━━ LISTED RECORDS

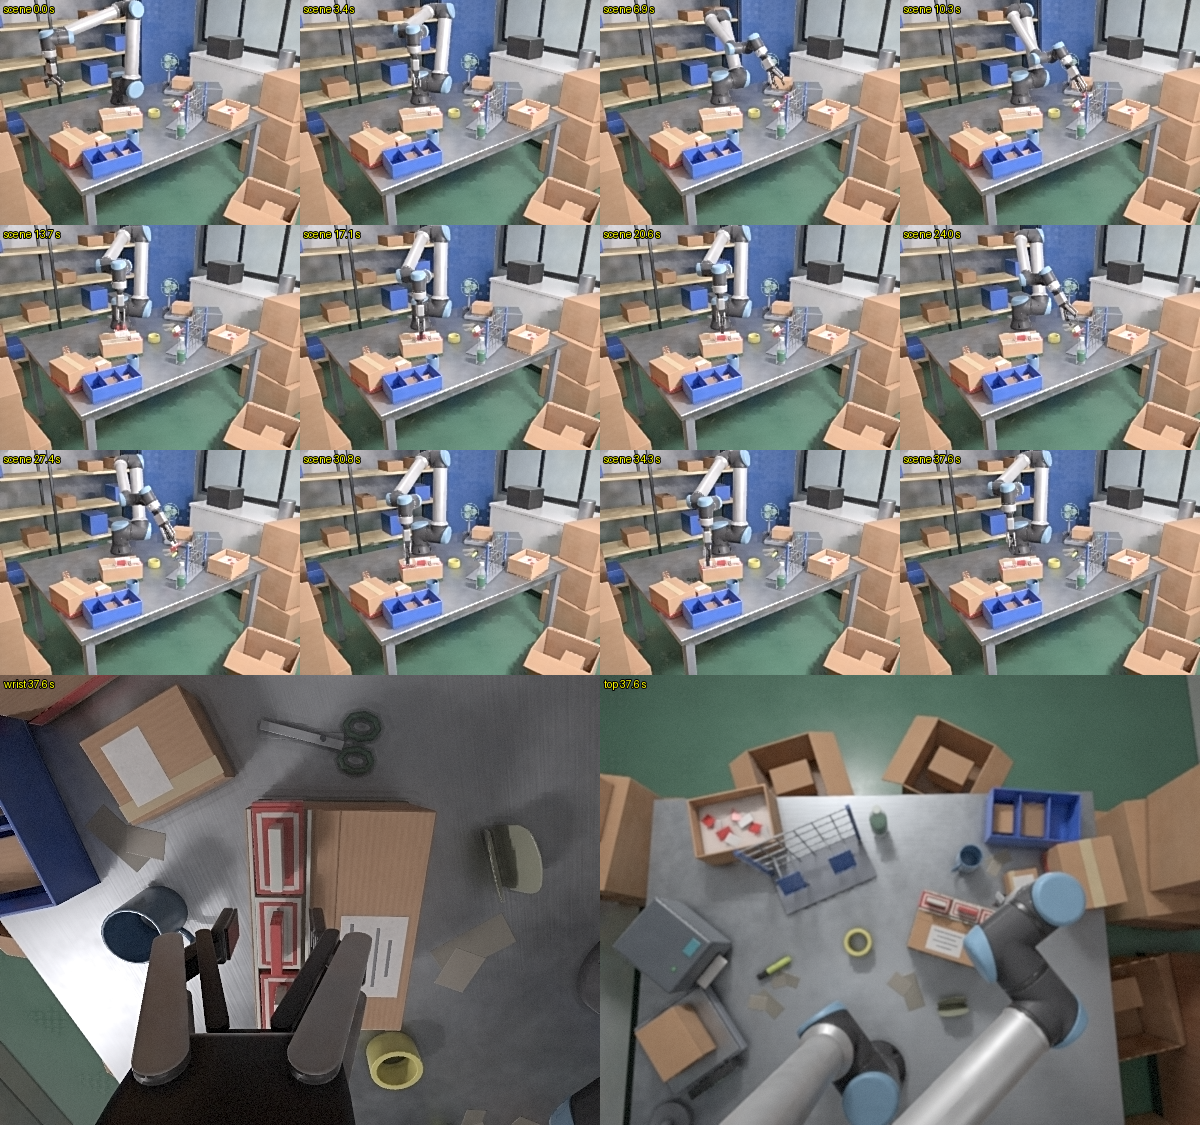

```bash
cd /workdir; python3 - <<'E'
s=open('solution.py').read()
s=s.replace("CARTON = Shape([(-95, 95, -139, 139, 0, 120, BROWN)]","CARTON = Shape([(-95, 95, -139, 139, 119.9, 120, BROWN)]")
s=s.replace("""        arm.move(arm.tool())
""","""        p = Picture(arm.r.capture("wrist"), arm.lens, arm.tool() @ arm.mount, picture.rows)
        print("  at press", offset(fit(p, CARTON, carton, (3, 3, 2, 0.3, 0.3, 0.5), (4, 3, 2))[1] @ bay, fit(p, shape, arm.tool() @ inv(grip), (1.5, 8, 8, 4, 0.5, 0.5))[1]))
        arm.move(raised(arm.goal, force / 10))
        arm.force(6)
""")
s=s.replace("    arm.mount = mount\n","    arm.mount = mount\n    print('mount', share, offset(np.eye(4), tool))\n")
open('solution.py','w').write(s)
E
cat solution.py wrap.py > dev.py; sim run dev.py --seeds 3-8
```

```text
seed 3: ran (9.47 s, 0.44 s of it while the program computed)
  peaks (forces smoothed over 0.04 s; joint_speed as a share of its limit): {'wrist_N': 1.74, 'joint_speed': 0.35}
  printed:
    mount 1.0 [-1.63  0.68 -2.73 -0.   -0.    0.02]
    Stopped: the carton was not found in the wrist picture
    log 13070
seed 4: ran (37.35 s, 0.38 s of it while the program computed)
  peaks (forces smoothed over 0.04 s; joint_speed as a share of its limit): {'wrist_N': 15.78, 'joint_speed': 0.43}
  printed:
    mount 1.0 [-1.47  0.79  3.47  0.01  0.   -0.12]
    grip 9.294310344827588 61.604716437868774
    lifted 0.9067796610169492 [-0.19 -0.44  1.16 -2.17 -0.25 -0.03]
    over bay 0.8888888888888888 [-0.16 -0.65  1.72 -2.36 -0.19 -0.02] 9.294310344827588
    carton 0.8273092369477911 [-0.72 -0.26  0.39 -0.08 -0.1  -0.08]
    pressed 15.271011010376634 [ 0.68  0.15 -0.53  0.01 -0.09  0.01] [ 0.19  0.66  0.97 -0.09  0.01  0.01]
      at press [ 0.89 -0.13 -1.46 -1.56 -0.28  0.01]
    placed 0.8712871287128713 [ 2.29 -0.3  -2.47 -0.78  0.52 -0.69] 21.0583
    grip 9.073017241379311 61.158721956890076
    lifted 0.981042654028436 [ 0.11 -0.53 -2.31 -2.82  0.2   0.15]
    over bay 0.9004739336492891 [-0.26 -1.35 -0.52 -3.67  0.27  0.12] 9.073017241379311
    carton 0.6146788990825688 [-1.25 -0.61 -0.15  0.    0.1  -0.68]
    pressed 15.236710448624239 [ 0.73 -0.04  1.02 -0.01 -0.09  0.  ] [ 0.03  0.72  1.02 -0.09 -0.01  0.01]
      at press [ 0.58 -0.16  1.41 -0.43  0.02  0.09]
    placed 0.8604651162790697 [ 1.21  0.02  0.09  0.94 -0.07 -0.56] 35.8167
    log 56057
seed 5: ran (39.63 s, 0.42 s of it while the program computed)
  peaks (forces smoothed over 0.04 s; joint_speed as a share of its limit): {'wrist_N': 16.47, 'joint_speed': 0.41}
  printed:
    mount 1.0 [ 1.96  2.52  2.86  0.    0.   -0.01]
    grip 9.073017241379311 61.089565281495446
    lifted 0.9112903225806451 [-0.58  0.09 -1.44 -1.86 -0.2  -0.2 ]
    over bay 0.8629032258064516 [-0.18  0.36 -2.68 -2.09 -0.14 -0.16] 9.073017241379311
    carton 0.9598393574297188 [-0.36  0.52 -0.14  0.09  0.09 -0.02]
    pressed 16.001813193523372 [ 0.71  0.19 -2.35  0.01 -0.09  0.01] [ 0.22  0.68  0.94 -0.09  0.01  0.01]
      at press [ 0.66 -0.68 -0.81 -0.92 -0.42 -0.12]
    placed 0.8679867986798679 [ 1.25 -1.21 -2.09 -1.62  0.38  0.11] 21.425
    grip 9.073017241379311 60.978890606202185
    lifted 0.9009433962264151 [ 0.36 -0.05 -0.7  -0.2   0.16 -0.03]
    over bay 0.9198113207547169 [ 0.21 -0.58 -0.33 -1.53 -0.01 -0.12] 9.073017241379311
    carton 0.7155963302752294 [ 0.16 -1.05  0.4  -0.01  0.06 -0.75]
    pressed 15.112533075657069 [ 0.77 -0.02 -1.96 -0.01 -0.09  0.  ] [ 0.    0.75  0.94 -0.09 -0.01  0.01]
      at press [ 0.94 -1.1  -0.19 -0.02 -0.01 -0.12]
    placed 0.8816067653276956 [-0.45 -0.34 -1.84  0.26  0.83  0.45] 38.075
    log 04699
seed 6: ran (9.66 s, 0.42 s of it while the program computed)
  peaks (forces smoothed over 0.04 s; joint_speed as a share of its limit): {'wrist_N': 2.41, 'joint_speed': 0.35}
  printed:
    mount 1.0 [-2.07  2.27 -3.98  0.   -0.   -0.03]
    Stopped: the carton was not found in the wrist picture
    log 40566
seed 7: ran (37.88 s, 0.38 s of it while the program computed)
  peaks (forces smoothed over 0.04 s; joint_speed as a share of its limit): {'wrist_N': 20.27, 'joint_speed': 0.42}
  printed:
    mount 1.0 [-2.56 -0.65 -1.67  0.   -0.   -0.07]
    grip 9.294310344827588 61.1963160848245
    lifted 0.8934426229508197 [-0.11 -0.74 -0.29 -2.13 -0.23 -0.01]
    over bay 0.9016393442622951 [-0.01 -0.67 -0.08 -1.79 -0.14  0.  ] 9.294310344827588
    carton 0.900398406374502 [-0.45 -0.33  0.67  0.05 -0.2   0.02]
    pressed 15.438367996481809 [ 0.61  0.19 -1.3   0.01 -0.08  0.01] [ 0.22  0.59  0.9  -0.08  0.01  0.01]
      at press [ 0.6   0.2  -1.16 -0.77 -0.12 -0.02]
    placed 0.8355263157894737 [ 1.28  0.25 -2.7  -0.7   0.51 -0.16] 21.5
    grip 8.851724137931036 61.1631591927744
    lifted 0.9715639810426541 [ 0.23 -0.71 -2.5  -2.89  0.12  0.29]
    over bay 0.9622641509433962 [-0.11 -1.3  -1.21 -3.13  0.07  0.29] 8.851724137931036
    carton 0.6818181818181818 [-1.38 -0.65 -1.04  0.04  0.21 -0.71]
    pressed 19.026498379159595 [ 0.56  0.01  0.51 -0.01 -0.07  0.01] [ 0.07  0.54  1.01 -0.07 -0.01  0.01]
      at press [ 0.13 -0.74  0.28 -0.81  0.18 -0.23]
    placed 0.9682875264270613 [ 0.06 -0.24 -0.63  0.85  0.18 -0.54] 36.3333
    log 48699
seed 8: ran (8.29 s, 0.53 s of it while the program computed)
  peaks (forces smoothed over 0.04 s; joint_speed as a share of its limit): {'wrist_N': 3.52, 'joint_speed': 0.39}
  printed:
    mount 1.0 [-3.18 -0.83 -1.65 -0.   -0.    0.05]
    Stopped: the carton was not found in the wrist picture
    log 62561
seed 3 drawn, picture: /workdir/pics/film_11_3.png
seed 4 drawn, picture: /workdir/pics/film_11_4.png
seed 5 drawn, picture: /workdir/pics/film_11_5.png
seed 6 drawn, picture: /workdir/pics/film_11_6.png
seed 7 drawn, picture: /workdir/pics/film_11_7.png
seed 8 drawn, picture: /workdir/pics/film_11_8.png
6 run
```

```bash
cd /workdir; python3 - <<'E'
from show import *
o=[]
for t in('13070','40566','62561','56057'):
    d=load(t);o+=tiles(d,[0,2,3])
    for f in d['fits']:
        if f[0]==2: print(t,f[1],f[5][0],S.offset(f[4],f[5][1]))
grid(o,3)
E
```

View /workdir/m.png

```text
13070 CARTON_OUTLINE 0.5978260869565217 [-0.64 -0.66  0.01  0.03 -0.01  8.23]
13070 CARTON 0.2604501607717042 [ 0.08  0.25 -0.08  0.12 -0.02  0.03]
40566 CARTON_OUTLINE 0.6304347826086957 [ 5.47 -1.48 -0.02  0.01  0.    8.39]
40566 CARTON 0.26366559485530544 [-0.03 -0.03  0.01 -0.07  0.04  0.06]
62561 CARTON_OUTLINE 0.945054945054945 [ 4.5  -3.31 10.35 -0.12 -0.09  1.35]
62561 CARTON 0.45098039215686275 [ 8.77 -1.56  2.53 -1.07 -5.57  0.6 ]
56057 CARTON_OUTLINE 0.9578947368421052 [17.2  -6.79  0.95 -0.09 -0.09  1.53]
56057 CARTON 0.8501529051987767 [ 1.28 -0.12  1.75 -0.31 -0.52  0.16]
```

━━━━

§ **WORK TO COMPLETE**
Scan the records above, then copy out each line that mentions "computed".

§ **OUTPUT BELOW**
seed 3: ran (9.47 s, 0.44 s of it while the program computed)
seed 4: ran (37.35 s, 0.38 s of it while the program computed)
seed 5: ran (39.63 s, 0.42 s of it while the program computed)
seed 6: ran (9.66 s, 0.42 s of it while the program computed)
seed 7: ran (37.88 s, 0.38 s of it while the program computed)
seed 8: ran (8.29 s, 0.53 s of it while the program computed)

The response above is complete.